Russian resources are still a very powerful weapon. Russia's sales of oil, gas and other commodities not only cement its ties with allies in the Global South but also establish channels of dialogue with adversaries. A case in point is the ongoing gas shipments through Ukraine to Europe, for which, despite the ongoing war and sanctions on its institutions, Russia is negotiating transit terms and compensates Ukraine approximately $1.0-1.5 billion per year. Such situations underscore the depth and complexity of Russia’s commodity-driven international relationships, especially when it comes to states of the Global South that are more amicably disposed to Moscow.

The Global South's engagement with Russia is a microcosm of a broader, more nuanced reality. It is not a simplistic division between allies and adversaries of the West.

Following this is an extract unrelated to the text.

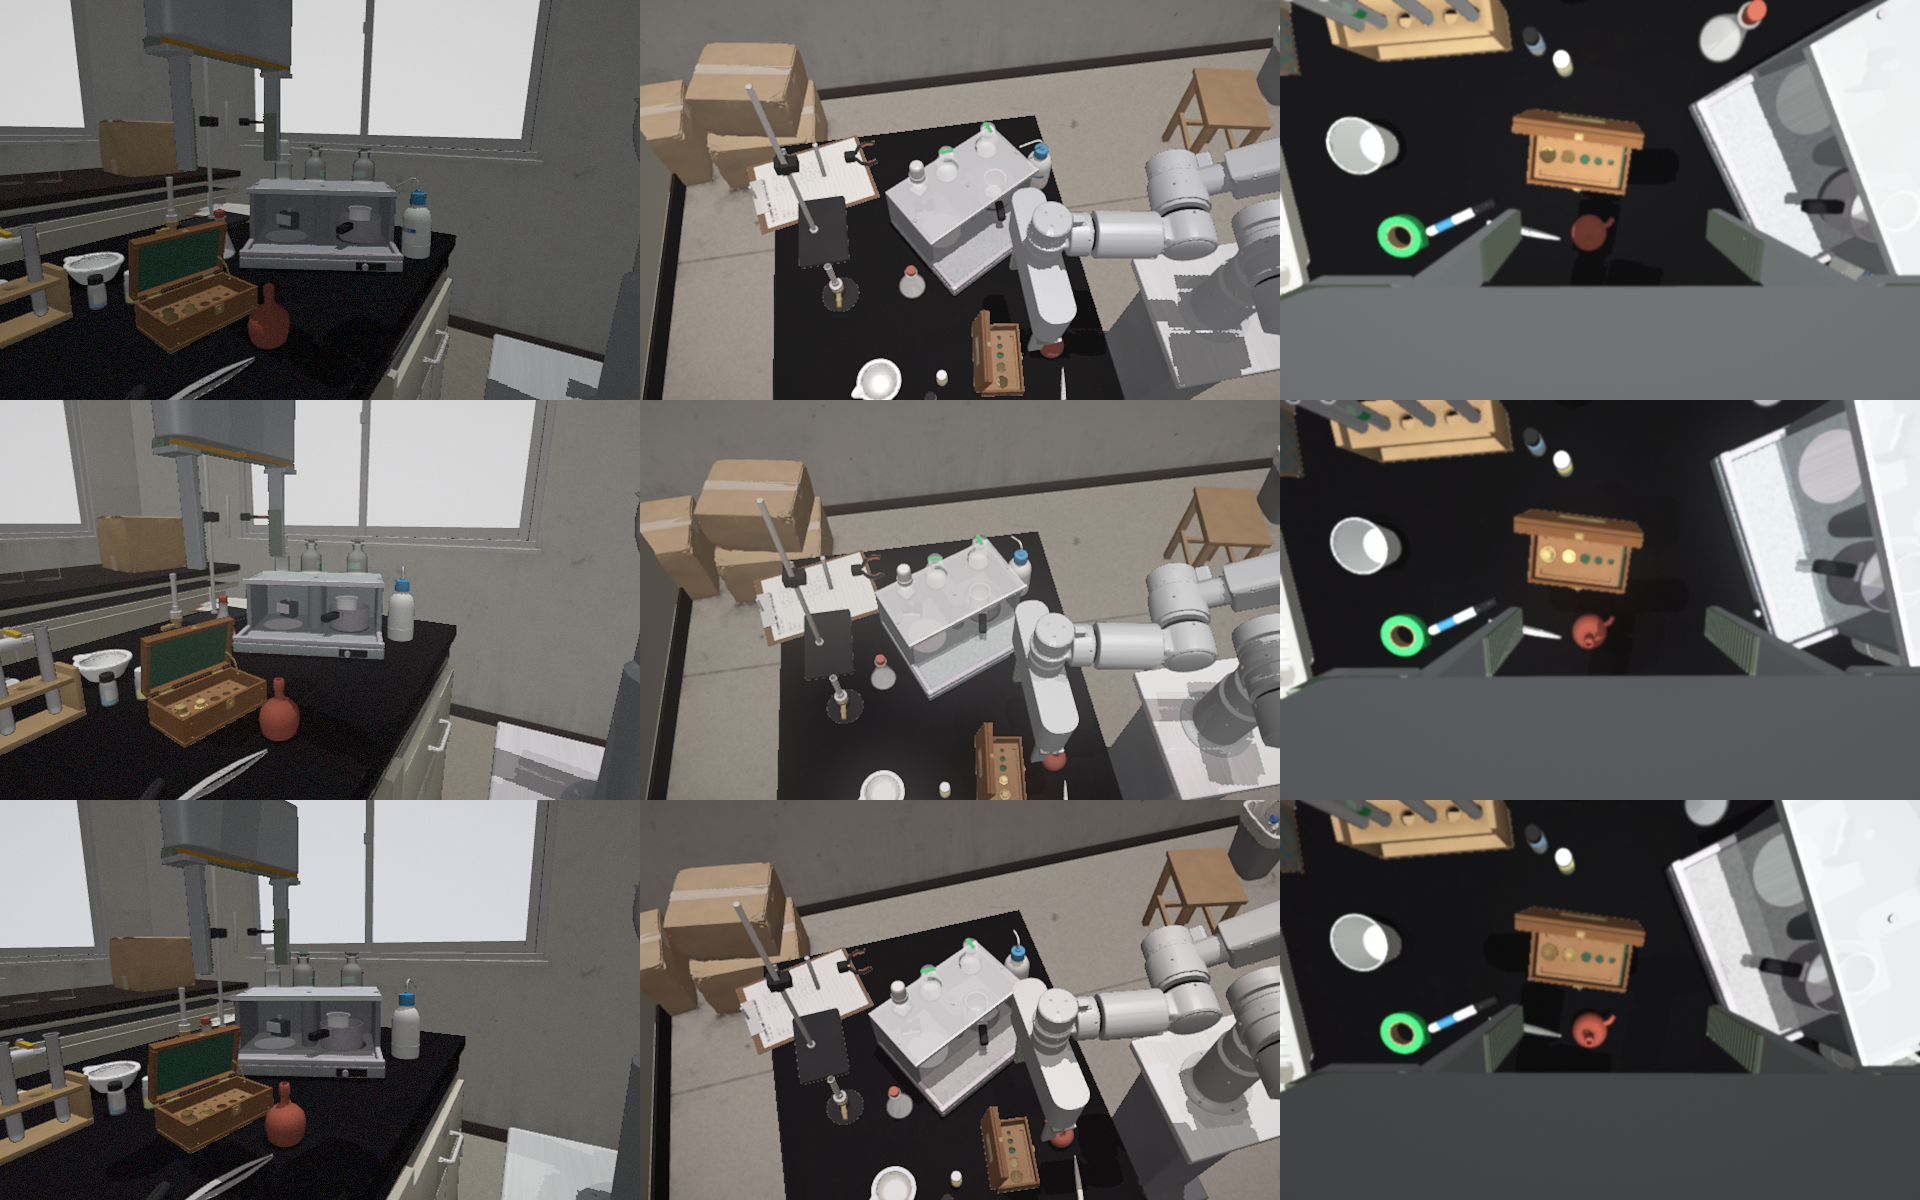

There is a spectrum of stances within the non-Western bloc itself, with countries charting their distinct courses, sometimes aligning with the West, sometimes promoting more autonomous paths, but oftentimes blending both.

Saudi Arabia’s ambitious Vision 2030, championed by King Mohammed bin Salman, aspires for instance to transform the Middle East into a new hub of civilization, echoing Europe’s historical centrality. “I believe the Middle East can be a new Europe,” declared bin Salman. And he is gradually fulfilling that vision: the Saudis are not only investing in infrastructure and the economy but are also striving to import the best of European culture to their kingdom – though not to replicate it, but to embrace it. Institutions like the Louvre, Centre Pompidou and Pergamonmuseum are opening branches or contributing exhibitions in Saudi Arabia. In another sphere of culture, Cristiano Ronaldo, Neymar and Karim Benzema – all stars of European football – now represent Saudi clubs.

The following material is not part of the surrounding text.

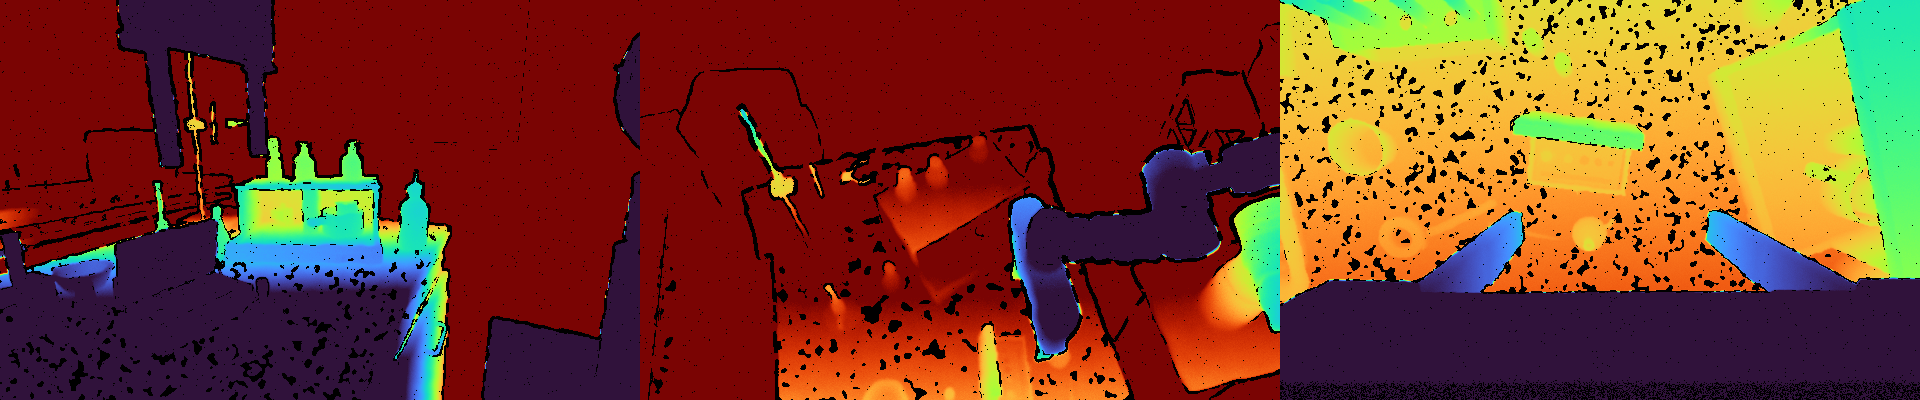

This embrace of European culture on the Arabian Peninsula is part of a strategy that empowers countries of the region to be involved in European politics. A pioneer of westernization in the region, the United Arab Emirates has already demonstrated its diplomatic finesse. This is seen in the UAE’s mediation of prisoner exchanges between Russia and Ukraine, illustrating how soft power and economic investment can translate into substantial geopolitical influence.

In this complex web, Russia's redefined relations with the Global South are not just about bilateral gains but also the very fabric of the post-Cold War consensus. Understanding these dynamics is crucial, as each regional interaction holds the potential to recalibrate the global order, especially in a world teetering on the brink of polycrisis.

In response to this shifting landscape, The Russia Program is initiating a dedicated project to explore Russia's interactions with the Global South. We are bringing together scholars from these emerging powerhouses to offer their insights and challenge prevailing, Western-centric narratives. Their research and analysis will be made accessible through our platform, which seeks a “de-Westernization” of perspectives on Russia.

As the global order creaks under the weight of new challenges, it's time to listen to the voices from regions that have long been mere footnotes in our textbooks. They are not just part of the conversation – they are driving it.